Lorsque le droit à l'attribution d'un emplacement reconnu à un commerçant ne coïncide pas, par excès ou par défaut, avec la dimension d'une ou de plusieurs unités entières d'emplacement existant dans le marché d'intérêt national, le promoteur de l'indemnisation satisfait à ses obligations en offrant à l'intéressé de lui attribuer la ou les unités représentant l'emplacement dont la dimension est la plus proche de celle correspondant audit droit :

a) Si l'attribution d'une ou de plusieurs unités entières d'emplacement excède les droits du commerçant, celui-ci verse une soulte égale au montant du droit de première accession afférent à la partie de l'emplacement qui excède la partie attribuée au titre de l'équivalence. Le commerçant peut toutefois solliciter l'attribution d'un emplacement d'une dimension immédiatement inférieure à celle correspondant à ses droits. Lorsqu'il lui est donné satisfaction, il reçoit une soulte égale au montant du droit de première accession afférent à la partie de l'emplacement à laquelle il renonce.

b) Si l'emplacement qui est offert et effectivement attribué à l'intéressé, en vertu des dispositions qui précèdent, est d'une dimension inférieure à celle correspondant à ses droits, il reçoit également une soulte calculée comme il est dit ci-dessus ;

2° Le remboursement du montant du droit de première accession dont le commerçant est redevable au titre de cette attribution, sous déduction, dans la limite du droit de première accession, de la valeur des éléments corporels ou incorporels cédés ou conservés par lui ;

3° L'octroi d'une indemnité représentative de la perte des éléments non transférables et des frais occasionnés par le transfert.
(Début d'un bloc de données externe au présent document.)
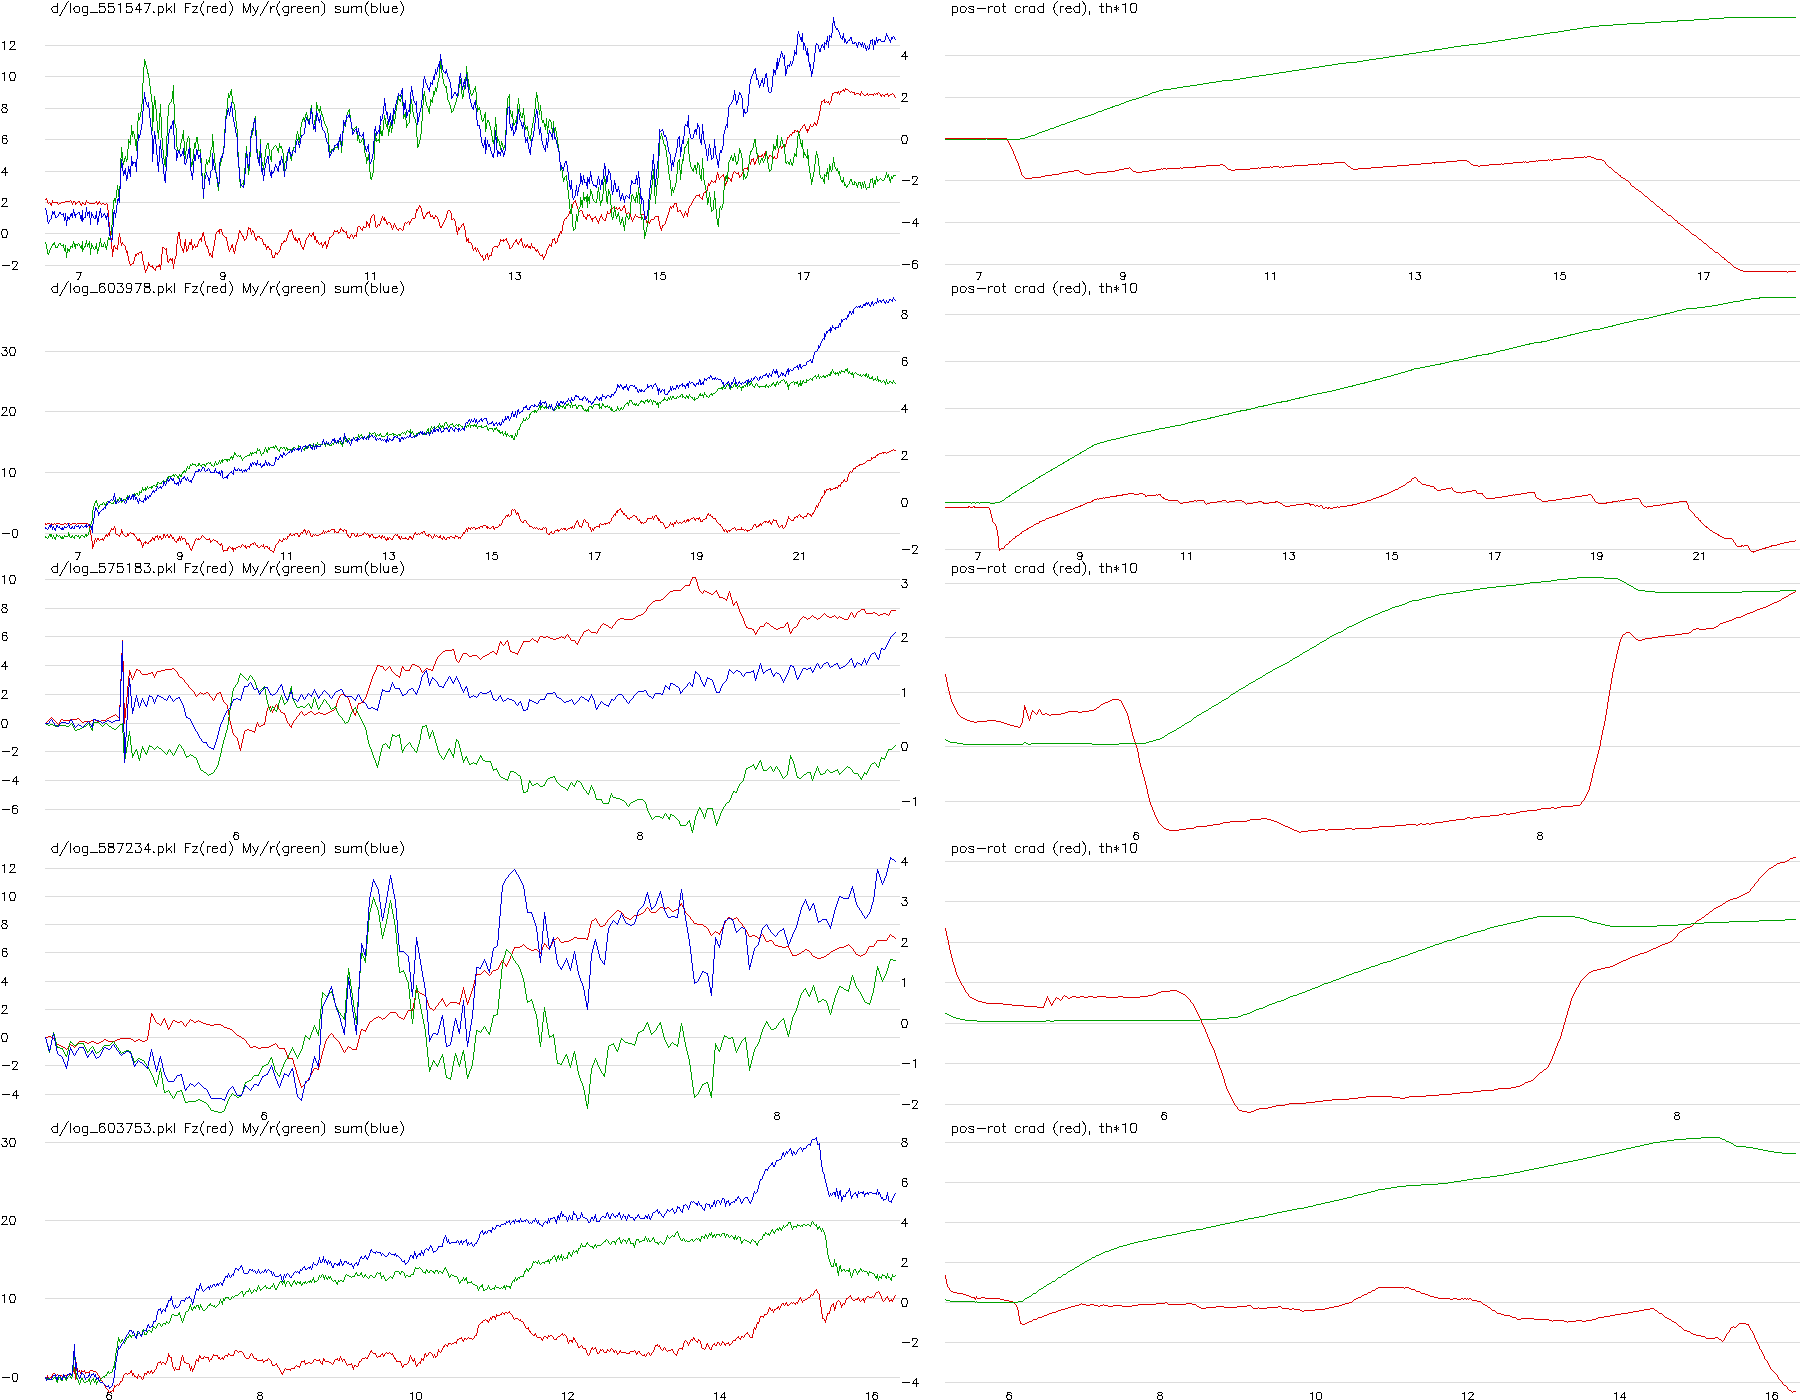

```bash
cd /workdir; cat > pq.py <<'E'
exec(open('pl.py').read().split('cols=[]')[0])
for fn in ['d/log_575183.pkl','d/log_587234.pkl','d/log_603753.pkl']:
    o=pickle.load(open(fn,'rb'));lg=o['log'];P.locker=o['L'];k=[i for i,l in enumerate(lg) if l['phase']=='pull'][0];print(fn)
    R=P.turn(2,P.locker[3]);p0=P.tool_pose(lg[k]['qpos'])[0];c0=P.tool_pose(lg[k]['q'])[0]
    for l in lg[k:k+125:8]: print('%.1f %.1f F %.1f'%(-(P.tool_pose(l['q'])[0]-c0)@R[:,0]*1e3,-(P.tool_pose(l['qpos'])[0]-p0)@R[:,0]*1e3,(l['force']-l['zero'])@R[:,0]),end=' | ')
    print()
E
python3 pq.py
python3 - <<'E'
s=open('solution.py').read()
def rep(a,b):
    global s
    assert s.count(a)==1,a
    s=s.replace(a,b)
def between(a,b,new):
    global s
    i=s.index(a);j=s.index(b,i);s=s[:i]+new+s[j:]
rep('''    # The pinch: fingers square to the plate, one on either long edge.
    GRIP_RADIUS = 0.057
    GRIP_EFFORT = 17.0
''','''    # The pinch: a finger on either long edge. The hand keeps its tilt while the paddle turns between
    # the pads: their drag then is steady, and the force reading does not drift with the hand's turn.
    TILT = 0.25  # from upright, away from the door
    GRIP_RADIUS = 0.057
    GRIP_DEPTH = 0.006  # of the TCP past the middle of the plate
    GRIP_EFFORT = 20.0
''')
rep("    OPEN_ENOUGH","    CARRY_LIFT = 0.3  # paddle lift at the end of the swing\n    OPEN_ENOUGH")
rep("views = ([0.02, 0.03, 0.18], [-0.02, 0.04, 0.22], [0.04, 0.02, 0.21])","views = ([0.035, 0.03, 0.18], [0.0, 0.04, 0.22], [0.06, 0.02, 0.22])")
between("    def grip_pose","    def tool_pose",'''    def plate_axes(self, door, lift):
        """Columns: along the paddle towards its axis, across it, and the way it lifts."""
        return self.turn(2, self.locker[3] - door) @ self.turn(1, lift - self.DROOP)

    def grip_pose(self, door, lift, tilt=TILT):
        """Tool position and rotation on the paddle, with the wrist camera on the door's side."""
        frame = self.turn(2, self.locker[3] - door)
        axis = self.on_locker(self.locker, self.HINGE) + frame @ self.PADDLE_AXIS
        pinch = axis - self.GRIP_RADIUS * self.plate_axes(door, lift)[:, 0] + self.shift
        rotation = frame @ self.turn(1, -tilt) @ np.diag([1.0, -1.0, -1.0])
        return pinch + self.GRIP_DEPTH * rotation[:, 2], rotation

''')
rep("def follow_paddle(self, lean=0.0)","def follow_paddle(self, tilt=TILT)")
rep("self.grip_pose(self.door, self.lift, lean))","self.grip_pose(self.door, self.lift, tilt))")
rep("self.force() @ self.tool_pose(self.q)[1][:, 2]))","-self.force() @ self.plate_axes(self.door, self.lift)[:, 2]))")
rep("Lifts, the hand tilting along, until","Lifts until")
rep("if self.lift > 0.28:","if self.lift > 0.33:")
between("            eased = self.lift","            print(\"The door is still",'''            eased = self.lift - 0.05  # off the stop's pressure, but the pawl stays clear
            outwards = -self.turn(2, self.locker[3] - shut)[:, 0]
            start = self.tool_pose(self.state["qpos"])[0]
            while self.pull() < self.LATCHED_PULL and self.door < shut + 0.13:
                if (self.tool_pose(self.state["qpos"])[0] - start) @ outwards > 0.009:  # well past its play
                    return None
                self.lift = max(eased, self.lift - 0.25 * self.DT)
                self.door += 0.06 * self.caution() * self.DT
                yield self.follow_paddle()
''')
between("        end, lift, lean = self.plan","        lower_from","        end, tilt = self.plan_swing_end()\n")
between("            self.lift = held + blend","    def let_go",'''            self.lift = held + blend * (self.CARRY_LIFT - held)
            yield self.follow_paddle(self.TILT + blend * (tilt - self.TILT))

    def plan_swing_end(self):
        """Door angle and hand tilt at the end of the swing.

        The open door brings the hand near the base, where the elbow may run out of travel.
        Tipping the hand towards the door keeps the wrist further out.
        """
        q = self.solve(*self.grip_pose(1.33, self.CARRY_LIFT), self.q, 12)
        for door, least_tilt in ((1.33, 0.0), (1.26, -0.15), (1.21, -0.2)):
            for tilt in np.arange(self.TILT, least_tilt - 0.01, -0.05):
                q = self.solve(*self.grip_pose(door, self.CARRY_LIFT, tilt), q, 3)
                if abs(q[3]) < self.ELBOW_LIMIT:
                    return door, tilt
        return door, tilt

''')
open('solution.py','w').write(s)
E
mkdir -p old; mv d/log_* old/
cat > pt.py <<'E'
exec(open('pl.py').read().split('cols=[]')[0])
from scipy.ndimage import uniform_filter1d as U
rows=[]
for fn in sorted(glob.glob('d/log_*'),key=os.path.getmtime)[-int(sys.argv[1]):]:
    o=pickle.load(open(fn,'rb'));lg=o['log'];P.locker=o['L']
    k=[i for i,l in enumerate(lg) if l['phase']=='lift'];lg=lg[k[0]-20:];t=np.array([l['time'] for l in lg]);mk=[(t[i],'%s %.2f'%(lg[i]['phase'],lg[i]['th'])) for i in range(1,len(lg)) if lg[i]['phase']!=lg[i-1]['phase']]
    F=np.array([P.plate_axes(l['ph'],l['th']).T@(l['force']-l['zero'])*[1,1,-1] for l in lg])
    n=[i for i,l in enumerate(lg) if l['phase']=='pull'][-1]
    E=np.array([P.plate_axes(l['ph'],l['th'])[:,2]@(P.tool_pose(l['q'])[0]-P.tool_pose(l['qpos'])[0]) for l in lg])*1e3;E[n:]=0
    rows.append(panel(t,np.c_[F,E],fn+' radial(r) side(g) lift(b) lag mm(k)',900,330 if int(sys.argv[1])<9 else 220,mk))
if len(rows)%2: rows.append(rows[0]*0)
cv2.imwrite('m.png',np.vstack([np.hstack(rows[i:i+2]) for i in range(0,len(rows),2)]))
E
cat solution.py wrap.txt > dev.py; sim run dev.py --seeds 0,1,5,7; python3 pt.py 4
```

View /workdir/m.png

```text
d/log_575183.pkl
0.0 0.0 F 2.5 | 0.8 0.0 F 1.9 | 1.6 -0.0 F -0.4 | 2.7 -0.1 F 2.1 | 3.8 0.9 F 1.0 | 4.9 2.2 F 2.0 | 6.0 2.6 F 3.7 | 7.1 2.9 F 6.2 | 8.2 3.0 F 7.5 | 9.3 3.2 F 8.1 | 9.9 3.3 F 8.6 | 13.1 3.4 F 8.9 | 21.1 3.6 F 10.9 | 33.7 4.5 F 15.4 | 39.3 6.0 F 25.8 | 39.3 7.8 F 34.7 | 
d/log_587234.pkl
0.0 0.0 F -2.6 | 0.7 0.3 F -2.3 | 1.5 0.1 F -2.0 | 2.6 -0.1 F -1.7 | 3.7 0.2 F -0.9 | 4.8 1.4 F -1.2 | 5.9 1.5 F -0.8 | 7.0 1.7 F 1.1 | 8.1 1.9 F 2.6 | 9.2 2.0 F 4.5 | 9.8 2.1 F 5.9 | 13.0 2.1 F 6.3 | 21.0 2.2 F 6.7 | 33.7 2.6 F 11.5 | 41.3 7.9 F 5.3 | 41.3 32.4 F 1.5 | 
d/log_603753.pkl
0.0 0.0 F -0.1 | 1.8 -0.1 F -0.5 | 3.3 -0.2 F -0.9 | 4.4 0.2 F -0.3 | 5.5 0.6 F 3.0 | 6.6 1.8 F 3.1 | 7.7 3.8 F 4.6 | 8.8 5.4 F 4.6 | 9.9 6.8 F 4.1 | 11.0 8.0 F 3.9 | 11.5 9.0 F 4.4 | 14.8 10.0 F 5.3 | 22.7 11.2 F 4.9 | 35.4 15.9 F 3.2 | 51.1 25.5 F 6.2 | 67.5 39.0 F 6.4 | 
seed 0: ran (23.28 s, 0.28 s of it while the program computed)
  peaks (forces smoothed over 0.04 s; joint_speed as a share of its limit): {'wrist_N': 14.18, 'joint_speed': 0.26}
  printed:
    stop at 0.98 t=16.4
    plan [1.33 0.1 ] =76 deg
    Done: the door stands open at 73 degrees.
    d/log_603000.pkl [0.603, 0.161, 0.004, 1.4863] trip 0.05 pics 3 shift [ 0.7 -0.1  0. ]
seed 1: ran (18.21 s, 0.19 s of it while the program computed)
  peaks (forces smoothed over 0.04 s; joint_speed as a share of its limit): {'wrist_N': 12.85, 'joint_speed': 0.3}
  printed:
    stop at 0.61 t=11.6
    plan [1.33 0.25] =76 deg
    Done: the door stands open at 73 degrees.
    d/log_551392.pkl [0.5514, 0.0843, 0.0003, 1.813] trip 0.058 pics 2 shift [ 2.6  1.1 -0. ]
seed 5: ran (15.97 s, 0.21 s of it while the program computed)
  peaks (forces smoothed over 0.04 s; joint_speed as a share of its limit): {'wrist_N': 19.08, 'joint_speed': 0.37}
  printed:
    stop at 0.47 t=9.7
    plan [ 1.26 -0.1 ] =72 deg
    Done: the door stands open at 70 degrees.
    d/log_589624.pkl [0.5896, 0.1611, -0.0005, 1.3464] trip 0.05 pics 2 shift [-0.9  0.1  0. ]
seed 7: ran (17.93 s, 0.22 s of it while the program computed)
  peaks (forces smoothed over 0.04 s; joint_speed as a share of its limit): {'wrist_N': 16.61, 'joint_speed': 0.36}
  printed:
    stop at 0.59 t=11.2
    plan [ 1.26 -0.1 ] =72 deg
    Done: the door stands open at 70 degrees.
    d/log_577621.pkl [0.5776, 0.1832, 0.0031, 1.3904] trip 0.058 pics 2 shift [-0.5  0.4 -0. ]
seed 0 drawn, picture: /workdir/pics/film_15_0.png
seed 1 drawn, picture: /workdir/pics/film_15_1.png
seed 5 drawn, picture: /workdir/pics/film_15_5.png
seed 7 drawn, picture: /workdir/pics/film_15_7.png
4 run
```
III. - Toutefois, au lieu et place de l'offre d'emplacement prévue au 1° du II, l'indemnité peut être payée en espèces si le commerçant établit qu'il se trouve, pour des motifs personnels ou en raison du caractère particulier de son exploitation, dans l'impossibilité de se réinstaller dans l'enceinte du marché.

L'indemnisation en espèces est subordonnée à un engagement souscrit par le bénéficiaire délimitant dans le temps et dans l'espace les activités qu'il peut exercer.

IV. - Les conditions d'application des dispositions du présent article sont fixées par décret en Conseil d'Etat.